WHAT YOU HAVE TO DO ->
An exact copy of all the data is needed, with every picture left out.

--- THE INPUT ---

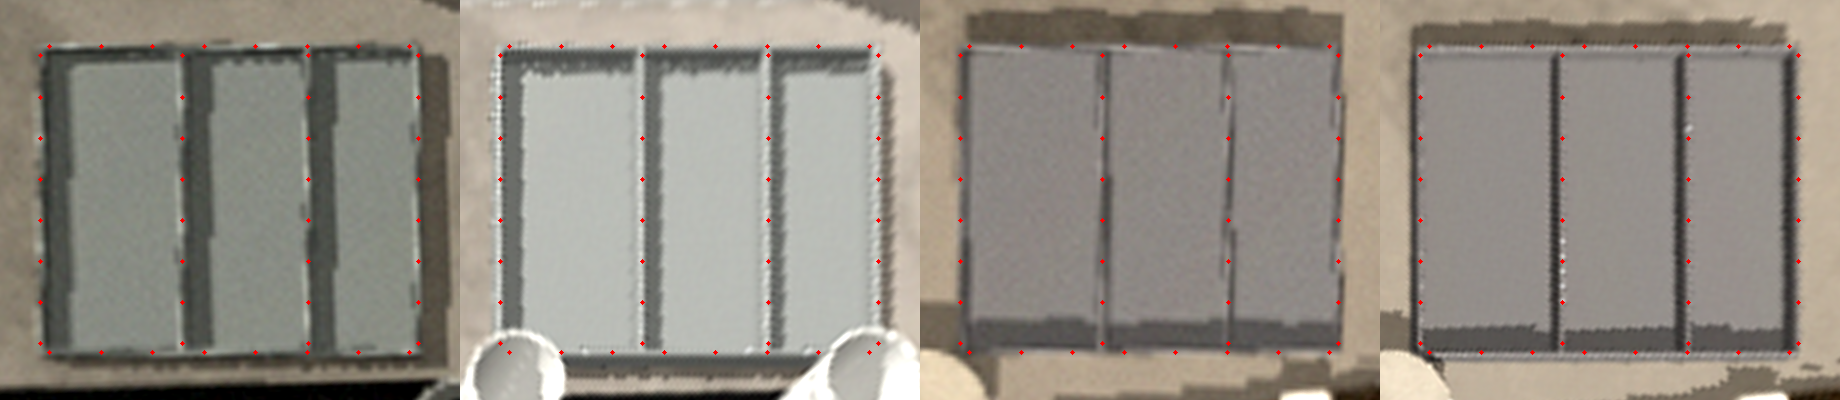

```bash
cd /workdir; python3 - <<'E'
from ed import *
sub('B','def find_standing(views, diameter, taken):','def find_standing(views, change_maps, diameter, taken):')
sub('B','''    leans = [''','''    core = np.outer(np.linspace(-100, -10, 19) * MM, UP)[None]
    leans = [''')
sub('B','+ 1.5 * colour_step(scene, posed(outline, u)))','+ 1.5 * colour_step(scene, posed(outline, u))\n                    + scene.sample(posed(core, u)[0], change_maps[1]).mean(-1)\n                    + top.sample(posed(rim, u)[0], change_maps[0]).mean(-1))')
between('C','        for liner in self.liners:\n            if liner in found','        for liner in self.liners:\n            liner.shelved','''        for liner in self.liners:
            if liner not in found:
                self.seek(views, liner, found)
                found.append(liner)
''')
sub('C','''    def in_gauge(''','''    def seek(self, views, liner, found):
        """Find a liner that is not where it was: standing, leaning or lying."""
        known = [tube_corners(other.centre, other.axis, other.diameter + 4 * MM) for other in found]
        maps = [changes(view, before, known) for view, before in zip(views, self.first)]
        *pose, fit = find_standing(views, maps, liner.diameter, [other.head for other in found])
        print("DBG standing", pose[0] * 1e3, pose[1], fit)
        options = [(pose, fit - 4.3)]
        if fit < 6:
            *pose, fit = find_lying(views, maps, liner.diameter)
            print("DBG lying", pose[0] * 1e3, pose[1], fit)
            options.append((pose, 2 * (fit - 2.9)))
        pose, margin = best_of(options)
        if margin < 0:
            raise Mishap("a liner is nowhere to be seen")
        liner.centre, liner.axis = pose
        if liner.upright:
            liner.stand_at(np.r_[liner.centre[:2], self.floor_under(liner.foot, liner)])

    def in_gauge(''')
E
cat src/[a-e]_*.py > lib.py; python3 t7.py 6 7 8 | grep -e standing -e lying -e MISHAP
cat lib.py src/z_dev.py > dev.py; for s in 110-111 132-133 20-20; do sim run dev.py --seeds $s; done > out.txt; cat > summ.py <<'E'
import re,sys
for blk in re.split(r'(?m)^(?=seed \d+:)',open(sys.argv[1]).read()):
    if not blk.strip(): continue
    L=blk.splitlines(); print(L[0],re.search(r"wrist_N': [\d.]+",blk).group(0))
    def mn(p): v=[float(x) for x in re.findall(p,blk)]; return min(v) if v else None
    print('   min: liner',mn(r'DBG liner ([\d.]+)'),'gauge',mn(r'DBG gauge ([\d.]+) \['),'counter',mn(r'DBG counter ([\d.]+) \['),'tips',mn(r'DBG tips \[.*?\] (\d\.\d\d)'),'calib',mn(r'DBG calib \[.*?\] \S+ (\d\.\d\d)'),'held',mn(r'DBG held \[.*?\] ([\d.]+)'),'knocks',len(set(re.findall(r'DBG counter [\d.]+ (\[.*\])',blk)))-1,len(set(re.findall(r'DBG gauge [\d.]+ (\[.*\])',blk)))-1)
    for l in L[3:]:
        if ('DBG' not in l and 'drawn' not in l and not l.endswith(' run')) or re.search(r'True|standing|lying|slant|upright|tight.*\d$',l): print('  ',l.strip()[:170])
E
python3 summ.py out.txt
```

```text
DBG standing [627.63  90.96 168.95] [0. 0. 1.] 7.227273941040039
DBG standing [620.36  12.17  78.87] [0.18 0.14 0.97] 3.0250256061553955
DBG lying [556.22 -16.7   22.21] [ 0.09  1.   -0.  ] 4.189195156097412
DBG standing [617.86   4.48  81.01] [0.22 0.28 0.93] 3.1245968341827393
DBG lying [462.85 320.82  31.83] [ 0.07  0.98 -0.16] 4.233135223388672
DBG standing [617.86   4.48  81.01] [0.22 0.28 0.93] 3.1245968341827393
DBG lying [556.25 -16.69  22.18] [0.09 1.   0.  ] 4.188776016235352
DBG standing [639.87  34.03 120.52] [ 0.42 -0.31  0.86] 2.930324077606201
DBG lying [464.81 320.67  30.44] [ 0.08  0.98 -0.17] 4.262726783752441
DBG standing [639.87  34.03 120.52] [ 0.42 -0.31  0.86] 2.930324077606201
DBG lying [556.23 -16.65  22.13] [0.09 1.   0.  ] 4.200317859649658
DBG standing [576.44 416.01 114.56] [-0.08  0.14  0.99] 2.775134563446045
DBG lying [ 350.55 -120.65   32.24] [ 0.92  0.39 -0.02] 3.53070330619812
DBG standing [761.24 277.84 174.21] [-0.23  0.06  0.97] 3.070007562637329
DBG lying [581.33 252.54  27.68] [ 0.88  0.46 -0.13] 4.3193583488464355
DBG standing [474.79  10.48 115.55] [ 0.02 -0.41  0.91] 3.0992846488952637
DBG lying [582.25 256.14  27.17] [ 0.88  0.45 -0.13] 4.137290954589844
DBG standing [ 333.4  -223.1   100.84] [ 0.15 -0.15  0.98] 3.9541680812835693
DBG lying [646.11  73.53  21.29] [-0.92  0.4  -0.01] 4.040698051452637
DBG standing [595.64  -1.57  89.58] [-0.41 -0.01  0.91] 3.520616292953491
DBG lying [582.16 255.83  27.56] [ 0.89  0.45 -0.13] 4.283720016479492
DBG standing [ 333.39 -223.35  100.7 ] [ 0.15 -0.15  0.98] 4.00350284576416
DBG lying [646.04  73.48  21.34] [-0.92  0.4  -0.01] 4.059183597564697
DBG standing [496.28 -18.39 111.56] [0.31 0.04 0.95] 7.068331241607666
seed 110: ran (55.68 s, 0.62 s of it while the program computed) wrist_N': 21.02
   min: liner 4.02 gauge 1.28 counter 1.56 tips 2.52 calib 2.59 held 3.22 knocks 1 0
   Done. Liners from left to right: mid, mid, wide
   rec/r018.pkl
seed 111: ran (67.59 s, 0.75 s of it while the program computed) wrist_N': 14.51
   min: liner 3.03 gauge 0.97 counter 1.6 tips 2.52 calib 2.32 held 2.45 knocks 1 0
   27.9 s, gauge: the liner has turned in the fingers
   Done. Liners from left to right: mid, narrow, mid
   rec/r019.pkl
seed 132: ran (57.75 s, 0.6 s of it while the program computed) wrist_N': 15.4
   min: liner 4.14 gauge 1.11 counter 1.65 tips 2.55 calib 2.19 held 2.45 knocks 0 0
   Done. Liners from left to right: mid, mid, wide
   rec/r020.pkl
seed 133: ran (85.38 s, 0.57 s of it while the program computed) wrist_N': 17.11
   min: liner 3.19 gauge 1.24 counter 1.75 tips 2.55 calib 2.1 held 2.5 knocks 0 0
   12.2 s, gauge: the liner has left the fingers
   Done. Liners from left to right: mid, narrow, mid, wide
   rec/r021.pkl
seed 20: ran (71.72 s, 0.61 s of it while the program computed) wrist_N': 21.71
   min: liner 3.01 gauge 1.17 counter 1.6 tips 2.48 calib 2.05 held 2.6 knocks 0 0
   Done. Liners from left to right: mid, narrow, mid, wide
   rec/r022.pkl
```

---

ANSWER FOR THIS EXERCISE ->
```bash
cd /workdir; python3 - <<'E'
from ed import *
sub('B','def find_standing(views, diameter, taken):','def find_standing(views, change_maps, diameter, taken):')
sub('B','''    leans = [''','''    core = np.outer(np.linspace(-100, -10, 19) * MM, UP)[None]
    leans = [''')
sub('B','+ 1.5 * colour_step(scene, posed(outline, u)))','+ 1.5 * colour_step(scene, posed(outline, u))\n                    + scene.sample(posed(core, u)[0], change_maps[1]).mean(-1)\n                    + top.sample(posed(rim, u)[0], change_maps[0]).mean(-1))')
between('C','        for liner in self.liners:\n            if liner in found','        for liner in self.liners:\n            liner.shelved','''        for liner in self.liners:
            if liner not in found:
                self.seek(views, liner, found)
                found.append(liner)
''')
sub('C','''    def in_gauge(''','''    def seek(self, views, liner, found):
        """Find a liner that is not where it was: standing, leaning or lying."""
        known = [tube_corners(other.centre, other.axis, other.diameter + 4 * MM) for other in found]
        maps = [changes(view, before, known) for view, before in zip(views, self.first)]
        *pose, fit = find_standing(views, maps, liner.diameter, [other.head for other in found])
        print("DBG standing", pose[0] * 1e3, pose[1], fit)
        options = [(pose, fit - 4.3)]
        if fit < 6:
            *pose, fit = find_lying(views, maps, liner.diameter)
            print("DBG lying", pose[0] * 1e3, pose[1], fit)
            options.append((pose, 2 * (fit - 2.9)))
        pose, margin = best_of(options)
        if margin < 0:
            raise Mishap("a liner is nowhere to be seen")
        liner.centre, liner.axis = pose
        if liner.upright:
            liner.stand_at(np.r_[liner.centre[:2], self.floor_under(liner.foot, liner)])

    def in_gauge(''')
E
cat src/[a-e]_*.py > lib.py; python3 t7.py 6 7 8 | grep -e standing -e lying -e MISHAP
cat lib.py src/z_dev.py > dev.py; for s in 110-111 132-133 20-20; do sim run dev.py --seeds $s; done > out.txt; cat > summ.py <<'E'
import re,sys
for blk in re.split(r'(?m)^(?=seed \d+:)',open(sys.argv[1]).read()):
    if not blk.strip(): continue
    L=blk.splitlines(); print(L[0],re.search(r"wrist_N': [\d.]+",blk).group(0))
    def mn(p): v=[float(x) for x in re.findall(p,blk)]; return min(v) if v else None
    print('   min: liner',mn(r'DBG liner ([\d.]+)'),'gauge',mn(r'DBG gauge ([\d.]+) \['),'counter',mn(r'DBG counter ([\d.]+) \['),'tips',mn(r'DBG tips \[.*?\] (\d\.\d\d)'),'calib',mn(r'DBG calib \[.*?\] \S+ (\d\.\d\d)'),'held',mn(r'DBG held \[.*?\] ([\d.]+)'),'knocks',len(set(re.findall(r'DBG counter [\d.]+ (\[.*\])',blk)))-1,len(set(re.findall(r'DBG gauge [\d.]+ (\[.*\])',blk)))-1)
    for l in L[3:]:
        if ('DBG' not in l and 'drawn' not in l and not l.endswith(' run')) or re.search(r'True|standing|lying|slant|upright|tight.*\d$',l): print('  ',l.strip()[:170])
E
python3 summ.py out.txt
```

```text
DBG standing [627.63  90.96 168.95] [0. 0. 1.] 7.227273941040039
DBG standing [620.36  12.17  78.87] [0.18 0.14 0.97] 3.0250256061553955
DBG lying [556.22 -16.7   22.21] [ 0.09  1.   -0.  ] 4.189195156097412
DBG standing [617.86   4.48  81.01] [0.22 0.28 0.93] 3.1245968341827393
DBG lying [462.85 320.82  31.83] [ 0.07  0.98 -0.16] 4.233135223388672
DBG standing [617.86   4.48  81.01] [0.22 0.28 0.93] 3.1245968341827393
DBG lying [556.25 -16.69  22.18] [0.09 1.   0.  ] 4.188776016235352
DBG standing [639.87  34.03 120.52] [ 0.42 -0.31  0.86] 2.930324077606201
DBG lying [464.81 320.67  30.44] [ 0.08  0.98 -0.17] 4.262726783752441
DBG standing [639.87  34.03 120.52] [ 0.42 -0.31  0.86] 2.930324077606201
DBG lying [556.23 -16.65  22.13] [0.09 1.   0.  ] 4.200317859649658
DBG standing [576.44 416.01 114.56] [-0.08  0.14  0.99] 2.775134563446045
DBG lying [ 350.55 -120.65   32.24] [ 0.92  0.39 -0.02] 3.53070330619812
DBG standing [761.24 277.84 174.21] [-0.23  0.06  0.97] 3.070007562637329
DBG lying [581.33 252.54  27.68] [ 0.88  0.46 -0.13] 4.3193583488464355
DBG standing [474.79  10.48 115.55] [ 0.02 -0.41  0.91] 3.0992846488952637
DBG lying [582.25 256.14  27.17] [ 0.88  0.45 -0.13] 4.137290954589844
DBG standing [ 333.4  -223.1   100.84] [ 0.15 -0.15  0.98] 3.9541680812835693
DBG lying [646.11  73.53  21.29] [-0.92  0.4  -0.01] 4.040698051452637
DBG standing [595.64  -1.57  89.58] [-0.41 -0.01  0.91] 3.520616292953491
DBG lying [582.16 255.83  27.56] [ 0.89  0.45 -0.13] 4.283720016479492
DBG standing [ 333.39 -223.35  100.7 ] [ 0.15 -0.15  0.98] 4.00350284576416
DBG lying [646.04  73.48  21.34] [-0.92  0.4  -0.01] 4.059183597564697
DBG standing [496.28 -18.39 111.56] [0.31 0.04 0.95] 7.068331241607666
seed 110: ran (55.68 s, 0.62 s of it while the program computed) wrist_N': 21.02
   min: liner 4.02 gauge 1.28 counter 1.56 tips 2.52 calib 2.59 held 3.22 knocks 1 0
   Done. Liners from left to right: mid, mid, wide
   rec/r018.pkl
seed 111: ran (67.59 s, 0.75 s of it while the program computed) wrist_N': 14.51
   min: liner 3.03 gauge 0.97 counter 1.6 tips 2.52 calib 2.32 held 2.45 knocks 1 0
   27.9 s, gauge: the liner has turned in the fingers
   Done. Liners from left to right: mid, narrow, mid
   rec/r019.pkl
seed 132: ran (57.75 s, 0.6 s of it while the program computed) wrist_N': 15.4
   min: liner 4.14 gauge 1.11 counter 1.65 tips 2.55 calib 2.19 held 2.45 knocks 0 0
   Done. Liners from left to right: mid, mid, wide
   rec/r020.pkl
seed 133: ran (85.38 s, 0.57 s of it while the program computed) wrist_N': 17.11
   min: liner 3.19 gauge 1.24 counter 1.75 tips 2.55 calib 2.1 held 2.5 knocks 0 0
   12.2 s, gauge: the liner has left the fingers
   Done. Liners from left to right: mid, narrow, mid, wide
   rec/r021.pkl
seed 20: ran (71.72 s, 0.61 s of it while the program computed) wrist_N': 21.71
   min: liner 3.01 gauge 1.17 counter 1.6 tips 2.48 calib 2.05 held 2.6 knocks 0 0
   Done. Liners from left to right: mid, narrow, mid, wide
   rec/r022.pkl
```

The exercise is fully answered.